Siempre recordaré a aquella pareja. Discutían, entre la violencia y la pasión. O el cariño, amor, futuro, la decepción. Lo que decían, gritaban, se callaban, los movimientos de los dos. Estaban en las escaleras de un edificio, había dos tazas de café. Él sostenía una en la mano, ella daba el último sorbo.
Él, ante lo que dijo ella, se enfadó mucho. Quería romper algo, golpear, la rabia, lo que decía, las imágenes, de dentro, estallar de alguna forma. Solucionarlo así.
En vez de lanzar la taza contra el suelo, la que antes sostenía, en vez de destrozarla y reventarla contra la pared del edificio o las escaleras…
Miró hacia arriba, se preparó, como si estuviera arrojando una piedra a un lago o al mar, como si quisiera tirarla lo más alto posible.
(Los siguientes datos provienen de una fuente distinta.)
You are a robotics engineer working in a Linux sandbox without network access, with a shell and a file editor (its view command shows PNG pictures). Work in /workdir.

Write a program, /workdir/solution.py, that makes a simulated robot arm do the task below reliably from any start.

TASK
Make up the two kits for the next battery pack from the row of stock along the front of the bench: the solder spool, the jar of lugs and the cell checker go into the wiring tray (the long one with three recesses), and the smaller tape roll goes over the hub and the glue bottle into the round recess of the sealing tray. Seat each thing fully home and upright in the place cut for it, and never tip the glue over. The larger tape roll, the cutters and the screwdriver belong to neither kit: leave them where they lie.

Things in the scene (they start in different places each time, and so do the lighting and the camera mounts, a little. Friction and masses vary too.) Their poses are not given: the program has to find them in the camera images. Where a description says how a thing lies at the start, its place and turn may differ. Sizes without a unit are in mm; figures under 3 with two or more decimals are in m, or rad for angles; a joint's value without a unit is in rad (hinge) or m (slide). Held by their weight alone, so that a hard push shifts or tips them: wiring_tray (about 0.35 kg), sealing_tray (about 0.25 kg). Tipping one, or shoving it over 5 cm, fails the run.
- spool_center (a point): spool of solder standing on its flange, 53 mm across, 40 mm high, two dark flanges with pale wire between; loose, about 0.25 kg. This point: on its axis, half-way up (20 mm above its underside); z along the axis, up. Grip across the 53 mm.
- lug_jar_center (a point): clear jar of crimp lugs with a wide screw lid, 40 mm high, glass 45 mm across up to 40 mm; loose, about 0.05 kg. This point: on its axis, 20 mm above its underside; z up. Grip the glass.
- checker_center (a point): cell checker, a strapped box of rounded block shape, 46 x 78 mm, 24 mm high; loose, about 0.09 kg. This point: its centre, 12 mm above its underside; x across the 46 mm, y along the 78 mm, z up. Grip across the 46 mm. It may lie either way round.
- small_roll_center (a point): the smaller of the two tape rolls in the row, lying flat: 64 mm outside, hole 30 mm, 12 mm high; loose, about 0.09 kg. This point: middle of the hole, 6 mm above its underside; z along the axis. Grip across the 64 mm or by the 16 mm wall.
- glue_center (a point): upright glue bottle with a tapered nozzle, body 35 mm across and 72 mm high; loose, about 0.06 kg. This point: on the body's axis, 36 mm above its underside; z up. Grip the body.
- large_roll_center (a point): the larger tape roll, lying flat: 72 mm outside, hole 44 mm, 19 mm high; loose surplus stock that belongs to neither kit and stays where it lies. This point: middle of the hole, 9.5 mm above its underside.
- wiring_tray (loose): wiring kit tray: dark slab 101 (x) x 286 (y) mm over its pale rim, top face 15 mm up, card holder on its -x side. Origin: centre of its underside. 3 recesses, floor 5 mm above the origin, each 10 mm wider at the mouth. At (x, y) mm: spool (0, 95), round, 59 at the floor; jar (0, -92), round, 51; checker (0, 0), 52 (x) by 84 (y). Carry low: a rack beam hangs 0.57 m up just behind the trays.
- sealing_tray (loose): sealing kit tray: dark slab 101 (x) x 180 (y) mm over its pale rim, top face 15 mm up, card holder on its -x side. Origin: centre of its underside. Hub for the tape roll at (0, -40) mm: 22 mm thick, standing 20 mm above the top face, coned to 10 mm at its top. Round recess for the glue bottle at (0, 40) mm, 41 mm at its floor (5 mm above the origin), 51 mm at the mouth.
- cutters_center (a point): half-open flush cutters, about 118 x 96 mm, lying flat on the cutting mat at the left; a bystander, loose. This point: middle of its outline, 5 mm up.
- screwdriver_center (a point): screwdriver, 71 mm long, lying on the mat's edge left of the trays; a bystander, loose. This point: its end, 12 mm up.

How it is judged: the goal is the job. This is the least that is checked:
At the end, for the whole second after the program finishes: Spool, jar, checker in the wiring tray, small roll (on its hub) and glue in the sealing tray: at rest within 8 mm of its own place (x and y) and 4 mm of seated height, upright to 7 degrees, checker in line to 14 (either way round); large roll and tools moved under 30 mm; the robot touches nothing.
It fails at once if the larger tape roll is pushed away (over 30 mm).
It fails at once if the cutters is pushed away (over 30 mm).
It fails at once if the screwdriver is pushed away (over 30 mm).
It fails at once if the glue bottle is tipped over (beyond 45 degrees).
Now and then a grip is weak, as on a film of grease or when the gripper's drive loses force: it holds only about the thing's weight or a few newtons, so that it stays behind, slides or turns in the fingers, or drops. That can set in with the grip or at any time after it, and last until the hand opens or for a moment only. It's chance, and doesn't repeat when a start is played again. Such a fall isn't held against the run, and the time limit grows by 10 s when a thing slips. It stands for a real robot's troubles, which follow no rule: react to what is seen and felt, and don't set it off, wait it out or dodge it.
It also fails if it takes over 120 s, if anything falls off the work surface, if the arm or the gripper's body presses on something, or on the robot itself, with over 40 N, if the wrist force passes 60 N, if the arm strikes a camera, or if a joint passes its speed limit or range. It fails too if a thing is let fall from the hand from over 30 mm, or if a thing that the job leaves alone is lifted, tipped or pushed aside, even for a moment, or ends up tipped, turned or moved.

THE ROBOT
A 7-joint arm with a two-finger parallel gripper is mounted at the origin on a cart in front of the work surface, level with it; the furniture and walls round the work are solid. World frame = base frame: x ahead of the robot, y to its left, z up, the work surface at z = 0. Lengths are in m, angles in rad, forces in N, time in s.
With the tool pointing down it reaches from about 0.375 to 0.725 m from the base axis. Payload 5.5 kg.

Vimos cómo ascendía, detenerse, de color blanco contra el cielo azul, rápida, caer, hacerse añicos a los pies.
Y ella le dijo:
No existes.
Irreal.
Irreal.
No existía.
Empezó a caminar hacia el interior del lago. Confiaba en los cuervos, ellos no se hundían por sus patitas ligeras y plumas de color intenso. Llevaba casi once piedras (de distintos pesos y tamaños) para ver la estabilidad.
Todo saldría bien, sin duda. Al centro del lago y allí se sentaría, tumbaría, contemplaría las estrellas o la noche.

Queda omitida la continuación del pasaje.